600 UU Indonesia Masih Warisan Kolonial, di Belanda Sudah 17 Kali Diubah



Meskipun sudah 70 tahun merdeka dari penjajahan, namun Republik Indonesia masih menggunakan sangat banyak undang-undang (UU) dan peraturan warisan Hindia Belanda.

“Penelitian tahun 1987 di Badan Pembinaan Hukum Nasional (mengungkap), lebih dari 600 –mulai dari– undang-undang sampai kepada peraturan pelaksanaannya, (adalah) warisan kolonial Belanda yang belum kita ganti,” ungkap Hakim Mahkamah Konstitusi Dr Wahiduddin Adams, SH MA.

Hal itu ia sampaikan sebagai pembicara dalam Halaqah Nasional “Kontribusi Hukum Islam dalam Pembangunan Hukum Nasional” di Gedung Nusantara V DPR/MPR RI, Senayan, Jakarta, Kamis, 28 Shafar 1437 H (10/12/2015).

Wahiduddin mencontohkan, Kitab Undang-undang Hukum Perdata (KUHPer) yang berlaku di Indonesia saat ini masih memakai warisan Belanda.

“(Padahal) di Belanda sudah diubah 17 kali,” ungkapnya di depan ratusan peserta halaqah termasuk awak hidayatullah.com.

Ia menuturkan, pada masa awal kemerdekaan Indonesia 70 tahun lalu, Belanda mewarisi sangat banyak UU. Sehingga Indonesia hanya mampu merespon dengan aturan peralihan pada UU Dasar 1945.

Yang di situ, katanya, intinya hanya menyatakan bahwa UU warisan Belanda masih berlaku sepanjang belum diatur.

Ia menjelaskan, ada lima hukum dasar (basic laws) peninggalan Pemerintah Hindia Belanda yang belum bisa diganti oleh Pemerintah Indonesia.

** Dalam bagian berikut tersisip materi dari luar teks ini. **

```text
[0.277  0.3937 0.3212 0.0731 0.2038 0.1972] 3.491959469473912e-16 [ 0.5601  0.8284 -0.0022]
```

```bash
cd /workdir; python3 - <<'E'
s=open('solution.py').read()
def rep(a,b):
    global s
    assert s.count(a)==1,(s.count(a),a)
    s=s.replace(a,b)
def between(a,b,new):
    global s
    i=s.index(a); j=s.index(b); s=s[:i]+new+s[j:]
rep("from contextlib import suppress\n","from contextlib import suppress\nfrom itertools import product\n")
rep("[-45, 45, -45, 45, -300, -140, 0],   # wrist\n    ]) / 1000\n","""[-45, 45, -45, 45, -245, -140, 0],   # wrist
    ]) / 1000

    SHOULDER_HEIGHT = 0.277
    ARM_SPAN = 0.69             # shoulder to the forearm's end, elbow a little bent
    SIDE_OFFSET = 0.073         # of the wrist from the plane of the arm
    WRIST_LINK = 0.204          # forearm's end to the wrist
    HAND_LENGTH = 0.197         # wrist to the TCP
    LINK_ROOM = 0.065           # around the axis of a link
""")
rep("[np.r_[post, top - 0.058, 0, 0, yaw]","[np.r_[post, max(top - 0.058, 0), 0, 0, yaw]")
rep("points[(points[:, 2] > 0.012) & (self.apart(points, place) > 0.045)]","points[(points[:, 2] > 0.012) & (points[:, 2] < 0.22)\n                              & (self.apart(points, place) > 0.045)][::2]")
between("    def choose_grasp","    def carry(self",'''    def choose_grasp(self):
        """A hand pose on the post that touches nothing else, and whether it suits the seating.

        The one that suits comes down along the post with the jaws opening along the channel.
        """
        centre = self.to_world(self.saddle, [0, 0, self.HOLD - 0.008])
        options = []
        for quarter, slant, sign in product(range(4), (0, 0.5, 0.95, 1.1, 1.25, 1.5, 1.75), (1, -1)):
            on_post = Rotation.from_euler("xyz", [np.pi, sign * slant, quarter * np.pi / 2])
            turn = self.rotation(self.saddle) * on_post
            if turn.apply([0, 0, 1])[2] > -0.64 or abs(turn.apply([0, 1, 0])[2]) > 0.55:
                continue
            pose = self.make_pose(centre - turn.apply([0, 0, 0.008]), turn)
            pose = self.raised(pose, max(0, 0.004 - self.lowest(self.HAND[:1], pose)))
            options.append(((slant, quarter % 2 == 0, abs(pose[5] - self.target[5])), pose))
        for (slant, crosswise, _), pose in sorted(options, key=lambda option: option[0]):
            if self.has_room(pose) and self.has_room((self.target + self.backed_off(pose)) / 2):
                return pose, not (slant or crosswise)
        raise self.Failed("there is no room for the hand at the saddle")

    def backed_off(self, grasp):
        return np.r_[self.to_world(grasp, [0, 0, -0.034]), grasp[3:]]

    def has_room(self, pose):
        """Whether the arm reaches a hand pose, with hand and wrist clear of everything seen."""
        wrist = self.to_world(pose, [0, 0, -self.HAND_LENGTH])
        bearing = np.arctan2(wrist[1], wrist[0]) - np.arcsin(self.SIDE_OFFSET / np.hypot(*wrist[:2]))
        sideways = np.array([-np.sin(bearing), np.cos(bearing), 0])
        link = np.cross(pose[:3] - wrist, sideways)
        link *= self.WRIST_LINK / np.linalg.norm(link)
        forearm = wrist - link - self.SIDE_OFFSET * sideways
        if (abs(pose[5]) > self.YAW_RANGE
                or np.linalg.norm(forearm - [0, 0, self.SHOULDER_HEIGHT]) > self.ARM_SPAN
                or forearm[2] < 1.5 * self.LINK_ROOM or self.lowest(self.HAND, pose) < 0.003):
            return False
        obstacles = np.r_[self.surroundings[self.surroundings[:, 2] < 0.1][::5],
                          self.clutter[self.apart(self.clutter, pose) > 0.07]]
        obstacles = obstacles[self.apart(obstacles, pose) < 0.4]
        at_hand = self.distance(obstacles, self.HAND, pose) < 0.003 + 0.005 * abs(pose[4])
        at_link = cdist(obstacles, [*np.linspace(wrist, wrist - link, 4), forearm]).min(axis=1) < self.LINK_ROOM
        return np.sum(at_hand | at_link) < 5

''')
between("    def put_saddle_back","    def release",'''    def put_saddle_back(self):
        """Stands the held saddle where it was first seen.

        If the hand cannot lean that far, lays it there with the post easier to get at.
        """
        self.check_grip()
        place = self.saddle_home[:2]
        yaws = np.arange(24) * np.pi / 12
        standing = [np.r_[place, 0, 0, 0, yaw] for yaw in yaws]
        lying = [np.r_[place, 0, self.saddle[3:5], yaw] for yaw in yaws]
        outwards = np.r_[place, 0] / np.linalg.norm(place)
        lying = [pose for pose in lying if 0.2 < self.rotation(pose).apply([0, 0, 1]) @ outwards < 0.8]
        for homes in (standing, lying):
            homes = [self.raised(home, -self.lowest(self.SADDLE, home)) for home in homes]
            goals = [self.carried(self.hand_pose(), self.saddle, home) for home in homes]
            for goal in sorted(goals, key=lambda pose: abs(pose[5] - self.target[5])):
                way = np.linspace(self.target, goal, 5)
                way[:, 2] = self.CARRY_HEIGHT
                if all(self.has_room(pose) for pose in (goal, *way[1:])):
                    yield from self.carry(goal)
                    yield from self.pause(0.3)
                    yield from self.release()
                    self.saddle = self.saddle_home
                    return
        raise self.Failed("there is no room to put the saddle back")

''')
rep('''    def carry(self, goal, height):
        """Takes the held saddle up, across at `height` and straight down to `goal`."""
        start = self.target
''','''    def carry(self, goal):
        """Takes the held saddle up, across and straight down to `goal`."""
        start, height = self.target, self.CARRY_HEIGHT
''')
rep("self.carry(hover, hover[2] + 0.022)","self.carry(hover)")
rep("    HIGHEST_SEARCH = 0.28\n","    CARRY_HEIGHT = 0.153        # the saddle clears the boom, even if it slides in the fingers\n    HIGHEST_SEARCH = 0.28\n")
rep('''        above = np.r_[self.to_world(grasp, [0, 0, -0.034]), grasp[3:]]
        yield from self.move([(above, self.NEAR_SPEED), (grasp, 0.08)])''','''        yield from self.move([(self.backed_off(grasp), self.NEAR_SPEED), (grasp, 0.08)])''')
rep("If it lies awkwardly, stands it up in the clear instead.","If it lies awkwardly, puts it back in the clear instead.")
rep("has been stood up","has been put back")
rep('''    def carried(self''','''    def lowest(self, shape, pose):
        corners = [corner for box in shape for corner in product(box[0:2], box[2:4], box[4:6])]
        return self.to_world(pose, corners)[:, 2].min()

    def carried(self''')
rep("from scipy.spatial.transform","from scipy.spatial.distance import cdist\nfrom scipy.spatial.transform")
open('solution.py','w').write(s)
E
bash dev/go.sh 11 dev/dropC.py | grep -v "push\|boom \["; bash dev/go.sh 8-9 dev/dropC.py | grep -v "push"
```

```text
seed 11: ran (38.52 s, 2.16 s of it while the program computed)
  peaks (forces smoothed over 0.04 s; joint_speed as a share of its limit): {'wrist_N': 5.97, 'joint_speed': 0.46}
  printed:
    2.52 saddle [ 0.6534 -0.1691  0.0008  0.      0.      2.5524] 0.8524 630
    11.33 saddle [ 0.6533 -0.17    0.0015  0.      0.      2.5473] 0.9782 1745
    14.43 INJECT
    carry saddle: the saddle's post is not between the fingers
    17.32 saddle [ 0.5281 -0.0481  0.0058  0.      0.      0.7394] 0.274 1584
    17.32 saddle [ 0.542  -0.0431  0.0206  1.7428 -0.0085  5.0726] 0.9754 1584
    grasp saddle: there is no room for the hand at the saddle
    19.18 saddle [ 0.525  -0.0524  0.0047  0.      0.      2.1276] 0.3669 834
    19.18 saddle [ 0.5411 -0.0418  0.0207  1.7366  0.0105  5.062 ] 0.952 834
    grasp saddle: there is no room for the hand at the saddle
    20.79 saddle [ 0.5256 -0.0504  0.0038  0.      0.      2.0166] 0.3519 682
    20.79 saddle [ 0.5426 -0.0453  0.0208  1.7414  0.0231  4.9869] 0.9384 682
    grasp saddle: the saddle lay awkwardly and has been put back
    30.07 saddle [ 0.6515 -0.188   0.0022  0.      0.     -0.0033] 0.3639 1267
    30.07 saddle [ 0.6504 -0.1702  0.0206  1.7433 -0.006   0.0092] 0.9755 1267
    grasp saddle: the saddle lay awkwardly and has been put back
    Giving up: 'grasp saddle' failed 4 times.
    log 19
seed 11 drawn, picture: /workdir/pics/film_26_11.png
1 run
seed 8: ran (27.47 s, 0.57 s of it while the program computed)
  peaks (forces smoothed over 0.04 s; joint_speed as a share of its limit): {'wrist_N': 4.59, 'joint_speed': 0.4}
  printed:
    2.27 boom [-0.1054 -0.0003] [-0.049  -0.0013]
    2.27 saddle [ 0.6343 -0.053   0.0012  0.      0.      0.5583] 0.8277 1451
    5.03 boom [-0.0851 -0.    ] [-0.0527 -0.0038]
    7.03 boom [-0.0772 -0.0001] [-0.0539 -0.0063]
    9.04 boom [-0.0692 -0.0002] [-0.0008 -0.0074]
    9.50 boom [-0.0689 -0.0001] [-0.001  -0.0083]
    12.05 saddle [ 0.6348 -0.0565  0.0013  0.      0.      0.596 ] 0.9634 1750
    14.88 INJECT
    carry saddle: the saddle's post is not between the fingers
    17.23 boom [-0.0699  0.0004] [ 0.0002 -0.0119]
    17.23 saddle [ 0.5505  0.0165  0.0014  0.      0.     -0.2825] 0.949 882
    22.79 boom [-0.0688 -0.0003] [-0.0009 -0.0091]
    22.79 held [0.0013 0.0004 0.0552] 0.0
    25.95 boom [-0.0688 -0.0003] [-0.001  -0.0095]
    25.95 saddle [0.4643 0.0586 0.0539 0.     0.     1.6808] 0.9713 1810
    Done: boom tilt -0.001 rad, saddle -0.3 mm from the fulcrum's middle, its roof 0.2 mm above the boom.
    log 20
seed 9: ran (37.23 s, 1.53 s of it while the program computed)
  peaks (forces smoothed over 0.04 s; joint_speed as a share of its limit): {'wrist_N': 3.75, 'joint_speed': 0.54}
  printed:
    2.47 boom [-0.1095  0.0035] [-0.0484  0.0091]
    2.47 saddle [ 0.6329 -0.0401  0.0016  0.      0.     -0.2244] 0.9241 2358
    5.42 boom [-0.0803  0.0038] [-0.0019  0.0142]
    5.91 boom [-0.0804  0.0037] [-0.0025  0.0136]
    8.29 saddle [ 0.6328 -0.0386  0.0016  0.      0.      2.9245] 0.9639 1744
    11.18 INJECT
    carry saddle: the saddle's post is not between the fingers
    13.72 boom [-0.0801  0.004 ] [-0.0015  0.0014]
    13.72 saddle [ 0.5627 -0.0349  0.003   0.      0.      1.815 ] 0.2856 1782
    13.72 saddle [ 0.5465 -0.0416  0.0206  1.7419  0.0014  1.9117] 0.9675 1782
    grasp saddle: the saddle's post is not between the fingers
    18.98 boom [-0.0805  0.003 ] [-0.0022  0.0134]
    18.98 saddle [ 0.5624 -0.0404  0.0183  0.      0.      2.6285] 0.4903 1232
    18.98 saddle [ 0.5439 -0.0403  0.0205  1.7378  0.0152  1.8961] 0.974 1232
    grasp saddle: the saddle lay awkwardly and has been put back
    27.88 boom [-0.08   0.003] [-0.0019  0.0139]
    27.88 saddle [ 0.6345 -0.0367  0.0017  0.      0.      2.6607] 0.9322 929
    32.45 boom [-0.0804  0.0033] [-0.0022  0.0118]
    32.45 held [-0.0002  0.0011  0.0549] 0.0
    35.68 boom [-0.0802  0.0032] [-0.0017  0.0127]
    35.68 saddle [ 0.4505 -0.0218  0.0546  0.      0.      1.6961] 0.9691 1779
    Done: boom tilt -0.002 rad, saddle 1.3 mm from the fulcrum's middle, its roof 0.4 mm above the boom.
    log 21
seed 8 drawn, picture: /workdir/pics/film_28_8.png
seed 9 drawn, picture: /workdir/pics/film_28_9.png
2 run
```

Yaitu KUHPer, KUH Acara Perdata (KUHAPer), KUHPidana, KUHAP, dan KUHDagang.

“Oleh sebab itu yang dilakukan adalah dengan modifikasi. Kita tidak mengubahnya atau menggantinya dengan kodifikasi,” ujarnya.

Bantu DPR

Saat ini, masih kata Wahiduddin, KUHP peninggalan Belanda sudah dan sedang dibahas oleh Komisi III DPR RI dalam bentuk Revisi UU KUHP. “Setelah 34 tahun baru sampai di DPR dan mulai dibahas sejak periode yang lalu tapi sekarang dilanjutkan,” paparnya.

Adanya pembahasan itu, menurutnya, merupakan kesempatan untuk mentransformasikan nilai-nilai atau ketentuan-ketentuan hukum Islam ke dalam hukum nasional.

Ia menaksir, ada sekitar 766 pasal yang sedang dibahas dan bisa bertambah. Pembahasan itu tentu memerlukan pemikiran.

“Intinya adalah teman-teman di DPR itu dibantu, dibantu, Pak. Jangan hanya sekadar kita berikan ungkapan-ungkapan besar. Iringin, ikuti. Baik ketika pembahasan yang bersifat umum, di rapat kerjanya, rapat panjanya, di tim perumus-perumus, dibantu, Pak. Agar ini jalan,” pesannya bersemangat kepada para hadirin.

Sebab, menurutnya, anggota DPR memiliki keterbatasan. “Mereka punya tugas anggaran, juga tugas lainnya dari bidang legislasi,” pesannya didamping anggota Komisi III DPR RI Nasir Djamil.